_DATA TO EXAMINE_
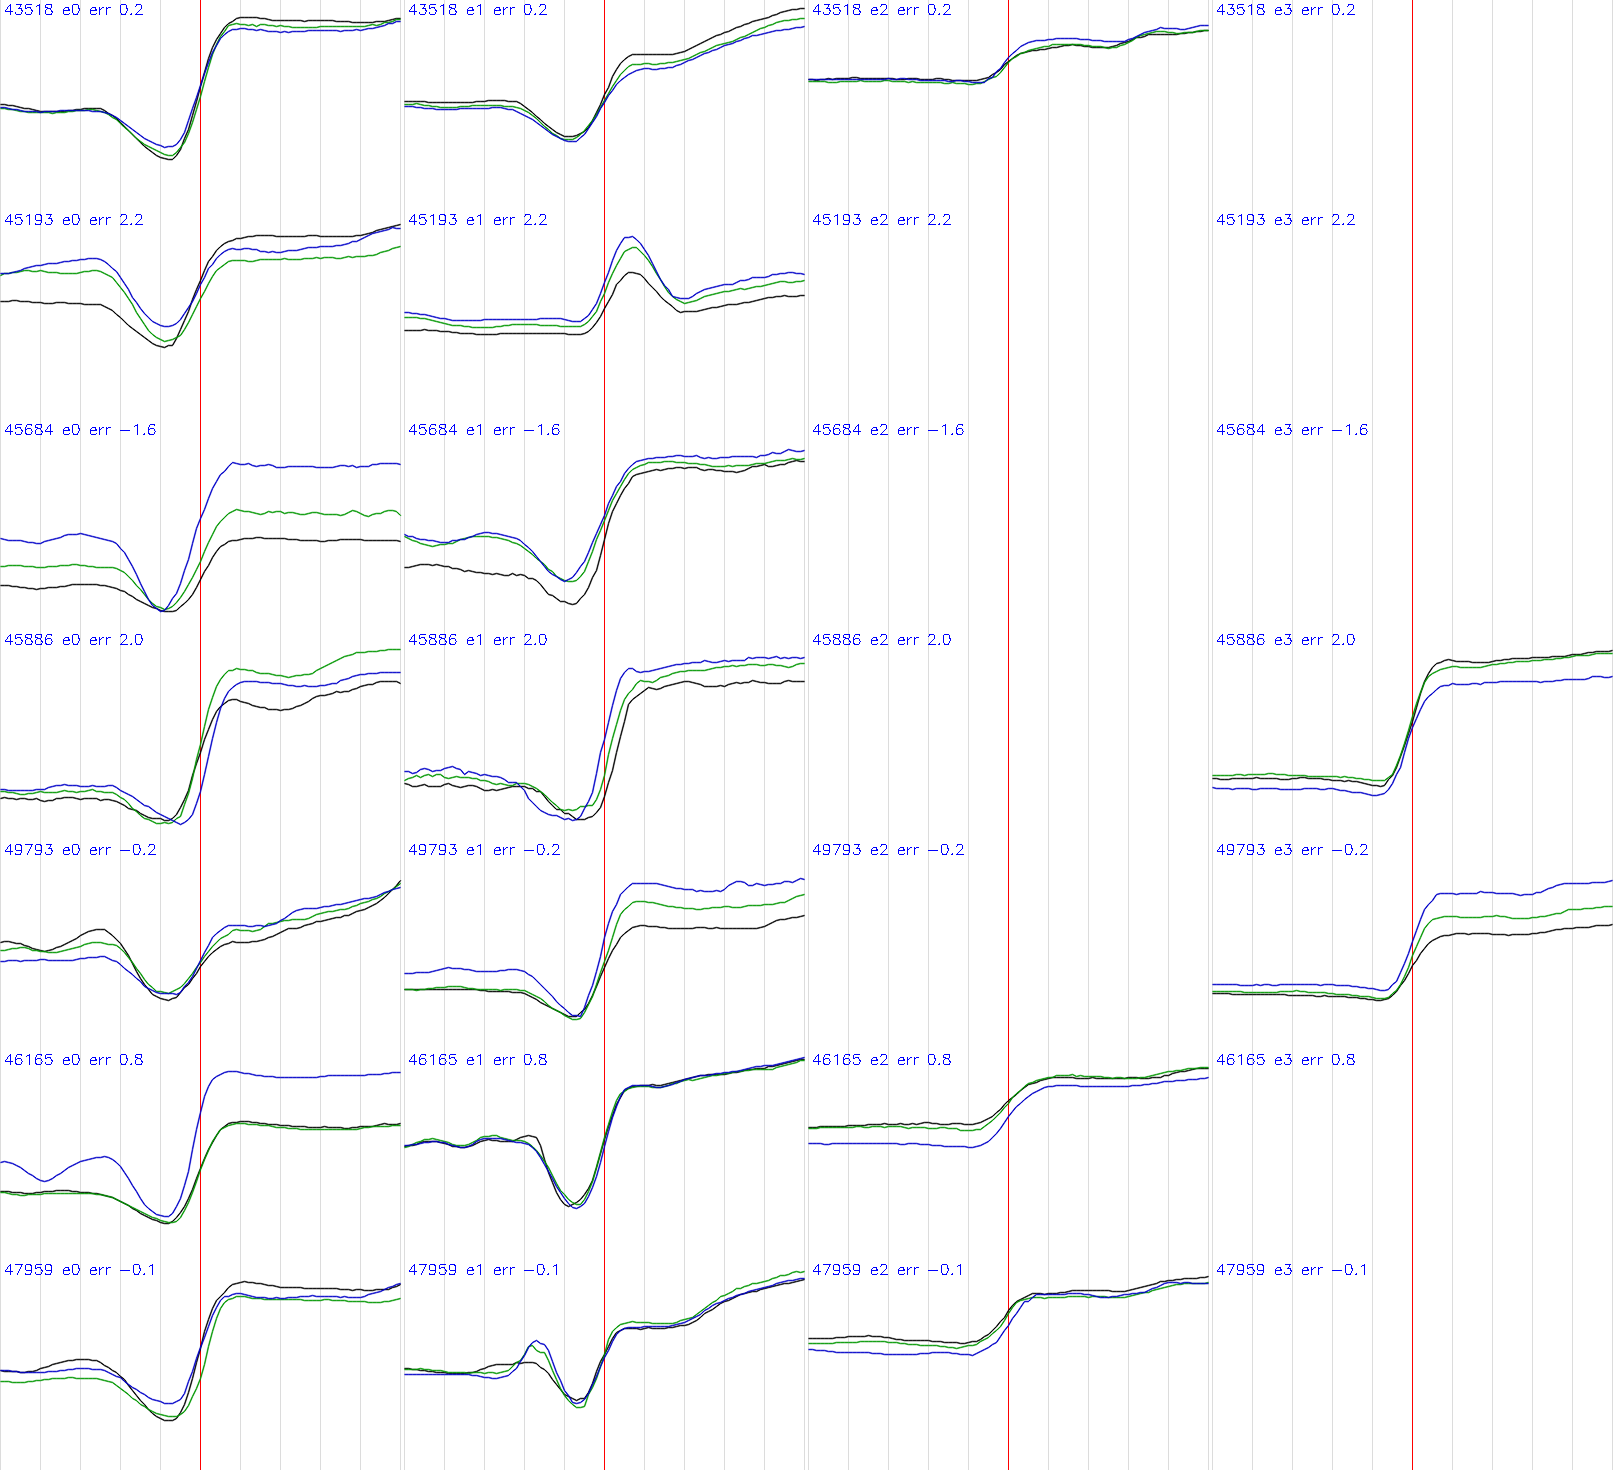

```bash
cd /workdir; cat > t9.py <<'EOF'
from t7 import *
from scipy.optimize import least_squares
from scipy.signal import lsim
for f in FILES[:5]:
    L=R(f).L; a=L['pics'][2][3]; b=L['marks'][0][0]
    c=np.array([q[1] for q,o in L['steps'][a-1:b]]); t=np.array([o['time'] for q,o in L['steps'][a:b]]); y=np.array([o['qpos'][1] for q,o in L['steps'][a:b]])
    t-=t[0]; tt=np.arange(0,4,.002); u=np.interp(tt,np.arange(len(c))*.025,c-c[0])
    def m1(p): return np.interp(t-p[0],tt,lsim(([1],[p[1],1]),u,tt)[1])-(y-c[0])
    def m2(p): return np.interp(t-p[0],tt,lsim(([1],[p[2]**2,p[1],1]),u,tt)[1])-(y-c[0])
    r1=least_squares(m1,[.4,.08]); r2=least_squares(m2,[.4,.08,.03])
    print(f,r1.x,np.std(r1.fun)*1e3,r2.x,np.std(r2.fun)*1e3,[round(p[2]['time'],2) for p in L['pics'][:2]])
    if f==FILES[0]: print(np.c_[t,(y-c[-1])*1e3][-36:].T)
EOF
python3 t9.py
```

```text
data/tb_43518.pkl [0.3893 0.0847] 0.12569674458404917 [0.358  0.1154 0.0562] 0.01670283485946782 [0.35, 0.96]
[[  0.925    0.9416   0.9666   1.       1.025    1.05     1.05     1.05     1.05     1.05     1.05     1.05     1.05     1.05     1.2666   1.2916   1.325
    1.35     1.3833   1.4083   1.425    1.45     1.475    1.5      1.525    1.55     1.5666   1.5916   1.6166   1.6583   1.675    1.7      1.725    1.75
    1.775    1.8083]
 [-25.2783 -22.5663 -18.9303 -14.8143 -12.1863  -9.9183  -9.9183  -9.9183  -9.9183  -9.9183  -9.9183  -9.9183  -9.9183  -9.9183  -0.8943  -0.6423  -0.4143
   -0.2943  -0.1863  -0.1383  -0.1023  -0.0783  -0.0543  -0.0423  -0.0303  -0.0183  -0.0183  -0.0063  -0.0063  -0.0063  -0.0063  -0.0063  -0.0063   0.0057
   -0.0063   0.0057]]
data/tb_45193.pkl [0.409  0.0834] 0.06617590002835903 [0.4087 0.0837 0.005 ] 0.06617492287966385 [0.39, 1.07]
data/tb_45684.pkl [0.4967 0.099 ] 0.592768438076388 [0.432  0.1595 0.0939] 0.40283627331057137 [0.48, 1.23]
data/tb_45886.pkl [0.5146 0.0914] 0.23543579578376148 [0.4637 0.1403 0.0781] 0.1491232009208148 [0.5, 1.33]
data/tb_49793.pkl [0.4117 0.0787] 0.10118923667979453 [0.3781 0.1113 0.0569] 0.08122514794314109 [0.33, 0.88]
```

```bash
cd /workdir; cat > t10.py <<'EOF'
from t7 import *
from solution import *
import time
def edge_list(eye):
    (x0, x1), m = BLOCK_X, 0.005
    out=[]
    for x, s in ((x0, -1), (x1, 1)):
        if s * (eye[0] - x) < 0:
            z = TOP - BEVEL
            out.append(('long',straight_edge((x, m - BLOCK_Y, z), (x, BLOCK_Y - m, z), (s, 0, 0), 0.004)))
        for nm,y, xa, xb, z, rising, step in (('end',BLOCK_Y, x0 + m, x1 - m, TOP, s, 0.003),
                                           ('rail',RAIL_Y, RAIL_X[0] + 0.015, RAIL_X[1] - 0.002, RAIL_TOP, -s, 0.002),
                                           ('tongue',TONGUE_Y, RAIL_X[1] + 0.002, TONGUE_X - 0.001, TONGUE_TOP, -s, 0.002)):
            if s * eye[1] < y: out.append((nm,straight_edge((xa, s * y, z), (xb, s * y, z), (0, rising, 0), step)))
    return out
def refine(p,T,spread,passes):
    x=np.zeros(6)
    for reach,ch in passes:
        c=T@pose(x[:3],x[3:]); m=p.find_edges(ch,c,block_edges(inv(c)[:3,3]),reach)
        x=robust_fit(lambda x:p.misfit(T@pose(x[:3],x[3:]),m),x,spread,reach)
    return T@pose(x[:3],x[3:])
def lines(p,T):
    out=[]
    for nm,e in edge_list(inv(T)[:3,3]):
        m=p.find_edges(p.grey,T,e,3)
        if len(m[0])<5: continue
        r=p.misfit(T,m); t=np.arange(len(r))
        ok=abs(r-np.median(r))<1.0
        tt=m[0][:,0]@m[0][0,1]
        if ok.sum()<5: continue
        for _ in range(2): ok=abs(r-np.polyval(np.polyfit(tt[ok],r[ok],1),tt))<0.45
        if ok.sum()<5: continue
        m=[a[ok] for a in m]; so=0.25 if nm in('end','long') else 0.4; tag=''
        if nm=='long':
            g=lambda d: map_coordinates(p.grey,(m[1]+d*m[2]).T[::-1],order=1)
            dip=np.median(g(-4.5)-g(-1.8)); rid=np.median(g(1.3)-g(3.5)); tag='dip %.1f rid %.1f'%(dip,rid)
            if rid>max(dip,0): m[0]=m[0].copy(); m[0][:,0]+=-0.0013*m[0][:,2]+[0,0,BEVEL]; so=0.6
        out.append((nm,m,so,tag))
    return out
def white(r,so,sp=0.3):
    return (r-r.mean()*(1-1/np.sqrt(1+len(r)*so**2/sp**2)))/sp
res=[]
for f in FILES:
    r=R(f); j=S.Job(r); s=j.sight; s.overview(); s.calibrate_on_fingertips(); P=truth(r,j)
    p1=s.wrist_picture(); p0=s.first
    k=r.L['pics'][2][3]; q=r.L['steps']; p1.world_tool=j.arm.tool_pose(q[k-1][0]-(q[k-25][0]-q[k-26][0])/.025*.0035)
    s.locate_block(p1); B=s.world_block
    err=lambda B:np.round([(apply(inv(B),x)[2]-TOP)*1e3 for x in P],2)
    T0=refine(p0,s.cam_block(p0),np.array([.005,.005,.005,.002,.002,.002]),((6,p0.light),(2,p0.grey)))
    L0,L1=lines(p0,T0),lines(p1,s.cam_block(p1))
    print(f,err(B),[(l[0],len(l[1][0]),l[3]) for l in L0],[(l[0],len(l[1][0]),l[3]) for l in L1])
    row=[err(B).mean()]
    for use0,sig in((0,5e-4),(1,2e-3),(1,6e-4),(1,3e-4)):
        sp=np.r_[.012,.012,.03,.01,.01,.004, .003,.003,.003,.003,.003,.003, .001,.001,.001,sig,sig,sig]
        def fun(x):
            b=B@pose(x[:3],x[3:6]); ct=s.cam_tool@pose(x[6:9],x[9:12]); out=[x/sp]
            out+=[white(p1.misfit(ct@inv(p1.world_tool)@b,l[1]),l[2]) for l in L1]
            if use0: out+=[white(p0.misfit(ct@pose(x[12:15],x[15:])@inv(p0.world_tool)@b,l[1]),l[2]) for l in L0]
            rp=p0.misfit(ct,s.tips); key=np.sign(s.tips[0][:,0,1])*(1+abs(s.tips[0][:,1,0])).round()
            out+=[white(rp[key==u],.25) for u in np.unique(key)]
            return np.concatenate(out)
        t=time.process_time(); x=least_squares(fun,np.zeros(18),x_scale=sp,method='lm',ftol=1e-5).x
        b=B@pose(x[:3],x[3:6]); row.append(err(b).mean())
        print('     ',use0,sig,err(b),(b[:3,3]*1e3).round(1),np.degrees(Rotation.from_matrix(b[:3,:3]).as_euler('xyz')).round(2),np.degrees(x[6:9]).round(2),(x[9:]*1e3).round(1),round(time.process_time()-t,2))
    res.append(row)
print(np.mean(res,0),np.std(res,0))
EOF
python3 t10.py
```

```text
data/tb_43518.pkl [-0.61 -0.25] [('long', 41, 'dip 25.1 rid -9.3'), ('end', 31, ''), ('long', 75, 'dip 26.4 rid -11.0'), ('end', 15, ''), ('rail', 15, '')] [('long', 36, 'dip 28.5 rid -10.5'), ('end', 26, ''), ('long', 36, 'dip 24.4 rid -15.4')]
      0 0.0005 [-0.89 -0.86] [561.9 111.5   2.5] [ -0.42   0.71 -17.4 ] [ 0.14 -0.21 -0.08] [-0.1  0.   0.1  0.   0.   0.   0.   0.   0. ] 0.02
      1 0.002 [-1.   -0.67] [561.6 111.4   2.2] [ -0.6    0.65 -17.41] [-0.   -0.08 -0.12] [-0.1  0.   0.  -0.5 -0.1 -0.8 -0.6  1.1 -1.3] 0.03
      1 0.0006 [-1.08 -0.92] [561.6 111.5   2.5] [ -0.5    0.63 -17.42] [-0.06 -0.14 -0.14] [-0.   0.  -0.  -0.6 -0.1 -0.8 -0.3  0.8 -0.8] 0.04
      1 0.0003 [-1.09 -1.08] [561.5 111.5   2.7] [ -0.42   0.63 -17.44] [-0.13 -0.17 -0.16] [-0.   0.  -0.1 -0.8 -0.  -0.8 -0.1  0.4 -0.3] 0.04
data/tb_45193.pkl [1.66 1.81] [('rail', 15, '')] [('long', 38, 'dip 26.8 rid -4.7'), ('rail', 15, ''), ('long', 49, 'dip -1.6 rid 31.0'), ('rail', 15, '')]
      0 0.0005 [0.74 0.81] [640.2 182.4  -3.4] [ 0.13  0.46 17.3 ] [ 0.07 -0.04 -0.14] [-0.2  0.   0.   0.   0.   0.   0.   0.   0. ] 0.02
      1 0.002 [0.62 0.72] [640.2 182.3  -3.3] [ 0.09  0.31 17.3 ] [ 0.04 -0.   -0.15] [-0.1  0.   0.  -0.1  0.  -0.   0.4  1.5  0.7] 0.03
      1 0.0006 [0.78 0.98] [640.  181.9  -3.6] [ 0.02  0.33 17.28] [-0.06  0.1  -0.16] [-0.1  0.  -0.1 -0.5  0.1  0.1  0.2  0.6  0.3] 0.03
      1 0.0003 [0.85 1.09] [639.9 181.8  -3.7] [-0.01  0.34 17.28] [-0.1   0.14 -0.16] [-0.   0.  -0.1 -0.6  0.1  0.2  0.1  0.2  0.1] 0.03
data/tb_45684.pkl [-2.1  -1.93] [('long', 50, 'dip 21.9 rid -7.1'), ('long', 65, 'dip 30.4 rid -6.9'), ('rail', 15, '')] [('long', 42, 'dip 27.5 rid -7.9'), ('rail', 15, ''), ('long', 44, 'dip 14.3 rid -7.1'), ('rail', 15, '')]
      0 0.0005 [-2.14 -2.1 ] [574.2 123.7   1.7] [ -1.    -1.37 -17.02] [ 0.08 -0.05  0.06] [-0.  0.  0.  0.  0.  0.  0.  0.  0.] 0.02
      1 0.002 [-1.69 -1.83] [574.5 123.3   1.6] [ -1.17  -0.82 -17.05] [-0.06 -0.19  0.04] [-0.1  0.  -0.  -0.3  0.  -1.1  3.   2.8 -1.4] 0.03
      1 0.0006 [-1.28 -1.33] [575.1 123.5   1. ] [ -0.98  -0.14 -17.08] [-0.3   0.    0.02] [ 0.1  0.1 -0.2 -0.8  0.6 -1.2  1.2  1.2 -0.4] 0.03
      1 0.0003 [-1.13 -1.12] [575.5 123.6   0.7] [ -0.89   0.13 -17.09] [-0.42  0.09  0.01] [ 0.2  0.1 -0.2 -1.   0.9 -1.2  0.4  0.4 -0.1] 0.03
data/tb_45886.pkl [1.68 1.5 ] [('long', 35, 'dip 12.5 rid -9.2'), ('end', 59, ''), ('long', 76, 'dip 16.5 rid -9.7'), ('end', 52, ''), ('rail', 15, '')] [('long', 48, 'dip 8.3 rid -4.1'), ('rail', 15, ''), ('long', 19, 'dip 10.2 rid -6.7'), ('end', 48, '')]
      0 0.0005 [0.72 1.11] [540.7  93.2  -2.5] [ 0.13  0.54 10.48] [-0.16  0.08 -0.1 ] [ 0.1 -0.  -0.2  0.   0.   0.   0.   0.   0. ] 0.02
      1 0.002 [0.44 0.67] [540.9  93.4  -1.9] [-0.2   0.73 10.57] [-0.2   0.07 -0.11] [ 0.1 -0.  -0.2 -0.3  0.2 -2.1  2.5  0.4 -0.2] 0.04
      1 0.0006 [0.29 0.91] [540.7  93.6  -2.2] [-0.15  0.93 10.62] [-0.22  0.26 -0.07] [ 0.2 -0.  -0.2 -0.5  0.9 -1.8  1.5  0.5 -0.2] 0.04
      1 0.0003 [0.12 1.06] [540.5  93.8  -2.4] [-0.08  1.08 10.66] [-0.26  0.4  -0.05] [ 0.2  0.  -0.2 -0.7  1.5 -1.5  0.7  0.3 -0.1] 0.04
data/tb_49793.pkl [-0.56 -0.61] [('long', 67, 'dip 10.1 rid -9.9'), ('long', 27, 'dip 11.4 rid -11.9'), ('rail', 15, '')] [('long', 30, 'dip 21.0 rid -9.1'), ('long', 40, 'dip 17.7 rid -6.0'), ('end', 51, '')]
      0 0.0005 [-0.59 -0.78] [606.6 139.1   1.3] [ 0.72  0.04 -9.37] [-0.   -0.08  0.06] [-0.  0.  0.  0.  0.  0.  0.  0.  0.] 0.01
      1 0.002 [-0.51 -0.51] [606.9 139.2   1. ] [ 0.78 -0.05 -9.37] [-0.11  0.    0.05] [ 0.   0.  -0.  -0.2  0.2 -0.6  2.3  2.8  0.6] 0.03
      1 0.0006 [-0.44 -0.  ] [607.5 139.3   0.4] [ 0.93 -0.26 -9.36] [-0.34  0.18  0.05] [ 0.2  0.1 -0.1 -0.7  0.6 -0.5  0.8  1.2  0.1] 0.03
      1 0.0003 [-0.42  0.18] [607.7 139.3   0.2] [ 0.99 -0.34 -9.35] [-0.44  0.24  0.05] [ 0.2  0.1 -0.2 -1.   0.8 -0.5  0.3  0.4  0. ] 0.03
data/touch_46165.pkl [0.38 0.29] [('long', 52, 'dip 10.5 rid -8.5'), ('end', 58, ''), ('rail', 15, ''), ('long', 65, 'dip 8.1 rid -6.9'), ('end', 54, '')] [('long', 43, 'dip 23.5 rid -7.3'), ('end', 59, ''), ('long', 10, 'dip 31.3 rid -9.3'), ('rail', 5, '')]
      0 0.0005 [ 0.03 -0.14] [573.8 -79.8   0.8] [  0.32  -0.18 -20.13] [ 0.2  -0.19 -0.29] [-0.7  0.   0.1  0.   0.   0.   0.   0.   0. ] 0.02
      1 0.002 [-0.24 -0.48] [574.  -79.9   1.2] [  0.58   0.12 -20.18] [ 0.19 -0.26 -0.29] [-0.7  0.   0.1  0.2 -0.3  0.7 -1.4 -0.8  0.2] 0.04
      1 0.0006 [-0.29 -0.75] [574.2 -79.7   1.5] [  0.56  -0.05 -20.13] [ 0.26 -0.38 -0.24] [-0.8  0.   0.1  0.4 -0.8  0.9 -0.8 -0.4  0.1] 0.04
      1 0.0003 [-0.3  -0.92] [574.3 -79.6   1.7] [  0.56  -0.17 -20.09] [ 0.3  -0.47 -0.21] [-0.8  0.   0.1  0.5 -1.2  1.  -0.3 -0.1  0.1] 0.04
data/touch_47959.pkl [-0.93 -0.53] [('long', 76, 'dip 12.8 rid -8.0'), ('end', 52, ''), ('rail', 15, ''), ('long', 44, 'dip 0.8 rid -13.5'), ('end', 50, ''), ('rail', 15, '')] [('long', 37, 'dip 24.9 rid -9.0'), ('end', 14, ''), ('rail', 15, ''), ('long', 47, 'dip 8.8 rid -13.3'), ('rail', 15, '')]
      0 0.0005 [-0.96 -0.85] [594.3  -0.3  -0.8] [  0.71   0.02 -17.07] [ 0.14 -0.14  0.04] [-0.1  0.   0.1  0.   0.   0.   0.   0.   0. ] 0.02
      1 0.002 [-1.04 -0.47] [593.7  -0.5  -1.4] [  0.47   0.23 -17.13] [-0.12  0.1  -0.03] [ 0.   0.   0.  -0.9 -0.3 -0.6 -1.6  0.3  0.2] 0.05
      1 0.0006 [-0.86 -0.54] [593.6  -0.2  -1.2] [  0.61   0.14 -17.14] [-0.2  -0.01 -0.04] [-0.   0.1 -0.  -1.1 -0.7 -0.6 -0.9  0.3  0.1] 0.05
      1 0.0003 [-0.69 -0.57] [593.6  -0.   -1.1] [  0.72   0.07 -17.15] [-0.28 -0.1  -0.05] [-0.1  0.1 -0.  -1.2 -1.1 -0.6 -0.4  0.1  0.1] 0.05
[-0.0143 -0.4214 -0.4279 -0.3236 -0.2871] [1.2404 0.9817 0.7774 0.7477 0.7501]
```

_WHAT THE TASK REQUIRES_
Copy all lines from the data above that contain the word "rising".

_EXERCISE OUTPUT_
        for nm,y, xa, xb, z, rising, step in (('end',BLOCK_Y, x0 + m, x1 - m, TOP, s, 0.003),
            if s * eye[1] < y: out.append((nm,straight_edge((xa, s * y, z), (xb, s * y, z), (0, rising, 0), step)))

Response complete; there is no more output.